Introduction: Lung cancer is one of the leading cause of cancer death worldwide, with an estimate incidence of about 2 million new cases per year. Among all lung cancers, non-small-cell lung cancer (NSCLC) is the most frequent (nearly 85%) with a 5-year survival of about 25% when all stages are considered.NSCLCs are frequently mutated in KRAS or STK11/LKB1 and co-mutation is often reported. Considering the key role of STK11/LKB1 in controlling cell metabolism, we hypothesized that NSCLC harboring mutations in this gene could be vulnerable to metabolic stresses. Different studies in the last years have highlighted how is possible to interfere with cancer metabolism using metformin and caloric restriction.Our work aimed at investigating the role of metabolic stress in determining response to chemotherapy and immunotherapy in LKB1 mutated NSCLC model.

Methods: For isolation of cell lines with the genetic backgrounds, nodules from lungs of KRASG12D/LKB1wt and KRASG12D/LKB1mut transgenic mice were used. Stabilized cell lines were then inoculated intramuscularly in immunocompetent mice and treated with chemotherapy alone (cisplatin) or in combination with metformin and caloric restriction. Caloric restriction consisted of 36 hours of fasting every week for three weeks. Metformin was administered daily for the entire experiment while cisplatin was given once a week for three weeks.

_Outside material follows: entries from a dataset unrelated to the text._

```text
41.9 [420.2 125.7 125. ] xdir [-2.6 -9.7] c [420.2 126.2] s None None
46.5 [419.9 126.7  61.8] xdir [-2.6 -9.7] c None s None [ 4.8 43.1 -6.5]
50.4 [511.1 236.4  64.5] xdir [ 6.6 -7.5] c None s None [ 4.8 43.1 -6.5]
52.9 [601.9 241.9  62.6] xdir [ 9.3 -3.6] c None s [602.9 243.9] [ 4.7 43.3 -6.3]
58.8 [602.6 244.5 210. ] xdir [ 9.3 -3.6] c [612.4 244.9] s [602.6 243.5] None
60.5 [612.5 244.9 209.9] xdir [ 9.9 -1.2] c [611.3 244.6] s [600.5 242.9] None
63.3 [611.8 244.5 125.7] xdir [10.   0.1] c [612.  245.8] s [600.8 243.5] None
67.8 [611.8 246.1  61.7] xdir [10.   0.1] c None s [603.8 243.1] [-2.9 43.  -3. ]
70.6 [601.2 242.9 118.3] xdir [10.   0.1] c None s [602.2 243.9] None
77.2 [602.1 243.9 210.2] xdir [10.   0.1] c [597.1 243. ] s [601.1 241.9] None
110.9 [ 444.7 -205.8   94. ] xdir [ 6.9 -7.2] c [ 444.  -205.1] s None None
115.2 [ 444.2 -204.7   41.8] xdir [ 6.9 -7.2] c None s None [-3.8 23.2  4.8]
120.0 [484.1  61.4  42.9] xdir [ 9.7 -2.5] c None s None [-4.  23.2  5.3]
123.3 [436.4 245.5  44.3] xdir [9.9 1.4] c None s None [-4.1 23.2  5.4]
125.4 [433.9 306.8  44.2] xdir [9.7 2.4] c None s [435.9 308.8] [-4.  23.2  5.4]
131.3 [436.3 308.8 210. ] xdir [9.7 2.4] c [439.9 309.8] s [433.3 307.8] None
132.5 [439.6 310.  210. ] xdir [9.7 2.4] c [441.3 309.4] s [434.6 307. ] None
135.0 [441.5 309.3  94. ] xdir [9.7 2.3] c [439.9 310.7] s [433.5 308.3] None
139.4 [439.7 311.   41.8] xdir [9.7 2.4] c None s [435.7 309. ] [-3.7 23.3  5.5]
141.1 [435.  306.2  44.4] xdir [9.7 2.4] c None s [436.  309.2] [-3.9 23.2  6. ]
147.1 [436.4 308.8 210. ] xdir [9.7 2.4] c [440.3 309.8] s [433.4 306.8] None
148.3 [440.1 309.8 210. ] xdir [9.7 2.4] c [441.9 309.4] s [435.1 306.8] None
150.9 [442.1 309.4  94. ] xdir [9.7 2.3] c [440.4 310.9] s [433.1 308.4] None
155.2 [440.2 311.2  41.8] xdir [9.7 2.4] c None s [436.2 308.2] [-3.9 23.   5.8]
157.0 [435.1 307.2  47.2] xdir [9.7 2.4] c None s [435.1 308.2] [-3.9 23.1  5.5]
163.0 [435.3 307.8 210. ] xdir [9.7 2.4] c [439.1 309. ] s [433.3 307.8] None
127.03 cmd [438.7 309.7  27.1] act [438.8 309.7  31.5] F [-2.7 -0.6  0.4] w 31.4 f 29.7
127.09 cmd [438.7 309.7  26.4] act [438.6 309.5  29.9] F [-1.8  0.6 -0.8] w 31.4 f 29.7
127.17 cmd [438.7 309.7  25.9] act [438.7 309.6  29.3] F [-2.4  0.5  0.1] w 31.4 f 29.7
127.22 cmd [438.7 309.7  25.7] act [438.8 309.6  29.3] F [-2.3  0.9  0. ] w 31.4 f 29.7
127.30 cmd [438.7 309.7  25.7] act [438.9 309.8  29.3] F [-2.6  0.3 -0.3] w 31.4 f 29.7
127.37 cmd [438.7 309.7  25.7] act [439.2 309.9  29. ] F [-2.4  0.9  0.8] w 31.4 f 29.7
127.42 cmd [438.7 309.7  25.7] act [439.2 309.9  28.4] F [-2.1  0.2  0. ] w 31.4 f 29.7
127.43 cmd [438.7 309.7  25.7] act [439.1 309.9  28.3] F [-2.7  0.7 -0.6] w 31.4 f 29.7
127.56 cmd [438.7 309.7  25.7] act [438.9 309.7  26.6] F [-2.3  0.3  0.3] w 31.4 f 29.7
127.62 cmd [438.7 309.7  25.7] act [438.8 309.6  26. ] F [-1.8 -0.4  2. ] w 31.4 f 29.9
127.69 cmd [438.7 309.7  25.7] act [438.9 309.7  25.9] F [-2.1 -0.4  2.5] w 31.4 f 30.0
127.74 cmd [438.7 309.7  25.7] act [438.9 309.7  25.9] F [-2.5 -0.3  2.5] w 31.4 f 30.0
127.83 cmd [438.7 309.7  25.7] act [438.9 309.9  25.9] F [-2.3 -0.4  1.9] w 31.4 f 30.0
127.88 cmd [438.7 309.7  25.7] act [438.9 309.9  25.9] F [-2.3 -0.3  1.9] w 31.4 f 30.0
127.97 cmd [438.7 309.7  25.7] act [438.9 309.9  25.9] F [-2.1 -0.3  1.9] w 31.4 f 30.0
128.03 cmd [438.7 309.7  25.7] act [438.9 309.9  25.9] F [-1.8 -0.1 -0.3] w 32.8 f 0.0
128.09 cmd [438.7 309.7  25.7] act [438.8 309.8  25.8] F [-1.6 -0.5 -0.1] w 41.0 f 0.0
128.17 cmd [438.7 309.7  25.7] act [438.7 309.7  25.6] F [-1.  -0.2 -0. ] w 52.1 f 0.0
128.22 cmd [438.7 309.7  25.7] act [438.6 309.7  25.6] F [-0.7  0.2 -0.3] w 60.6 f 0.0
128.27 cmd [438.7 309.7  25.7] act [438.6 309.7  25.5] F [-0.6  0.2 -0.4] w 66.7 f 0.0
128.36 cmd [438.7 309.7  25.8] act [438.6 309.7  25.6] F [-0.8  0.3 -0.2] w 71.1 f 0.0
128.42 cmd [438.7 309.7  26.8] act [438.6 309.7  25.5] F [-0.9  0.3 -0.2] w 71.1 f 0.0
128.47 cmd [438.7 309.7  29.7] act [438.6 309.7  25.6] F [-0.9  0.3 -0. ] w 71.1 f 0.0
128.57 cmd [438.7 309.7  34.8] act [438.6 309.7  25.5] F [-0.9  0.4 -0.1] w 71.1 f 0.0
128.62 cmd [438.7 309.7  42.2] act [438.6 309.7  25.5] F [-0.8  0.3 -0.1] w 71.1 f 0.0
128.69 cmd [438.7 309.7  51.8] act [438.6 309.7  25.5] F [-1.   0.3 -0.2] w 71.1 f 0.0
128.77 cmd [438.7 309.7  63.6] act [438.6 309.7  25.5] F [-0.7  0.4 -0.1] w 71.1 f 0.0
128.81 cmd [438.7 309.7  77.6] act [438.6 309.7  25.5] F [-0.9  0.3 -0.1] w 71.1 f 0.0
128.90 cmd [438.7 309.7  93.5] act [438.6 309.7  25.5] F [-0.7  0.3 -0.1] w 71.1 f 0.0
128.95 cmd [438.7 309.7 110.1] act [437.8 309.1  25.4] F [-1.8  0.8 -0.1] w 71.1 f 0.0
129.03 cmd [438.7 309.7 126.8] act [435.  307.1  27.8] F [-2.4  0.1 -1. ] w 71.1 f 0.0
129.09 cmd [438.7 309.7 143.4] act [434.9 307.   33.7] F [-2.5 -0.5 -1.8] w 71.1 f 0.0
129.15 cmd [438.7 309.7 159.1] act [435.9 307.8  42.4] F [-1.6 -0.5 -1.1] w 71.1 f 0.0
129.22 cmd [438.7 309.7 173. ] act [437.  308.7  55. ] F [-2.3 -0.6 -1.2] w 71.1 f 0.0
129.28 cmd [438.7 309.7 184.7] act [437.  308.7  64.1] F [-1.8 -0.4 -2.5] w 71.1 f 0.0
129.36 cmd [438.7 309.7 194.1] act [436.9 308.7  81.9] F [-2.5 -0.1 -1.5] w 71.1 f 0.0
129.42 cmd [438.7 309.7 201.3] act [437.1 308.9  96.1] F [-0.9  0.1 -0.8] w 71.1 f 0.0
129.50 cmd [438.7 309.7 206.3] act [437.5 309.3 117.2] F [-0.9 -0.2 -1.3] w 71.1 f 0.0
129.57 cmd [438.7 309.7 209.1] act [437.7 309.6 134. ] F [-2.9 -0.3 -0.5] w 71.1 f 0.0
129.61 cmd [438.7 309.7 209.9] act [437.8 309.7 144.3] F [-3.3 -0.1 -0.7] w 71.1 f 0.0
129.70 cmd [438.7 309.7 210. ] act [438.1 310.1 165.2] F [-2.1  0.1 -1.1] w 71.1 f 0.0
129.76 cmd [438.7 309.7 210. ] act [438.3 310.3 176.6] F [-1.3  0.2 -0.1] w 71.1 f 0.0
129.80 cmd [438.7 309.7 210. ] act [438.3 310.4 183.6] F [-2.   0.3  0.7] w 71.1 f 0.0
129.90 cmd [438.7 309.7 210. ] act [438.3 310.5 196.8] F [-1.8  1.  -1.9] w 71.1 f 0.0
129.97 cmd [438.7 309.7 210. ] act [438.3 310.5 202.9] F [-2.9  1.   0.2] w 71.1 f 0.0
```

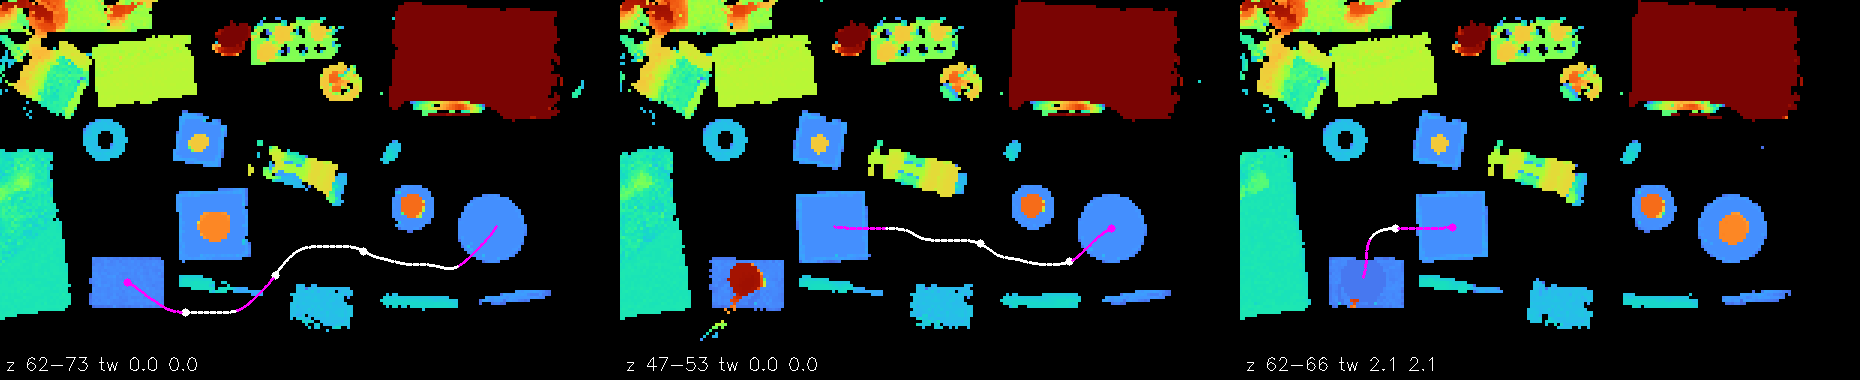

Results: We started our in vivo experiments comparing the response of the tumors characterized by the mutation in KRASG12D or the co-mutation KRASG12D/LKB1mut. The results indicate that the addition of metformin and caloric restriction improve the activity of cisplatin in both tumors but a stronger effect was detected in tumors presenting the deletion of LKB1. In fact, only in the latter group, the effect of the combination lasted beyond the end of the treatment slowing down the tumor growth. The different combinations were well tolerated. Molecular analysis on tumor samples run in parallel are in progress.

Conclusion: Our in vivo preliminary studies confirm our hypothesis that the addition of the caloric restriction and metformin is able to improve the antitumor activity of the cisplatin without increasing the treatment toxicity in tumors characterized by the co-mutations of KRASG12D/LKB1mut. Further investigations are ongoing on the role of metabolic stress in addition to the immunotherapy (using anti PD-1 antibody as immunocheckpoint inhibitor).

Citation Format: Gloriana Ndembe, Mirko Marabese, Ilenia Intini, Alessandra Fabbri, Massimo Moro, Mario Occhipinti, Elisa Sottotetti, Giuseppe Lo Russo, Monica Ganzinelli, Massimo Broggini. The effect of metabolic alterations on chemo-immunotherapy response in non-small-cell lung cancer model [abstract]. In: Proceedings of the American Association for Cancer Research Annual Meeting 2022; 2022 Apr 8-13. Philadelphia (PA): AACR; Cancer Res 2022;82(12_Suppl):Abstract nr 2380.